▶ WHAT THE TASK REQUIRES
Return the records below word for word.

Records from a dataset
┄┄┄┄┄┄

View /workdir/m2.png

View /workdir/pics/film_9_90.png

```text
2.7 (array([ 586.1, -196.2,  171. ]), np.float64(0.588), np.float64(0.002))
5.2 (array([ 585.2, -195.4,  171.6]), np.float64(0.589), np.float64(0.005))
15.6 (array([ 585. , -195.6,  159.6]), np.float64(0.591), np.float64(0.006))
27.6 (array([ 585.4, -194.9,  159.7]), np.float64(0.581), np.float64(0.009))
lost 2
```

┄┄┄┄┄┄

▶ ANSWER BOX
View /workdir/m2.png

View /workdir/pics/film_9_90.png

```text
2.7 (array([ 586.1, -196.2,  171. ]), np.float64(0.588), np.float64(0.002))
5.2 (array([ 585.2, -195.4,  171.6]), np.float64(0.589), np.float64(0.005))
15.6 (array([ 585. , -195.6,  159.6]), np.float64(0.591), np.float64(0.006))
27.6 (array([ 585.4, -194.9,  159.7]), np.float64(0.581), np.float64(0.009))
lost 2
```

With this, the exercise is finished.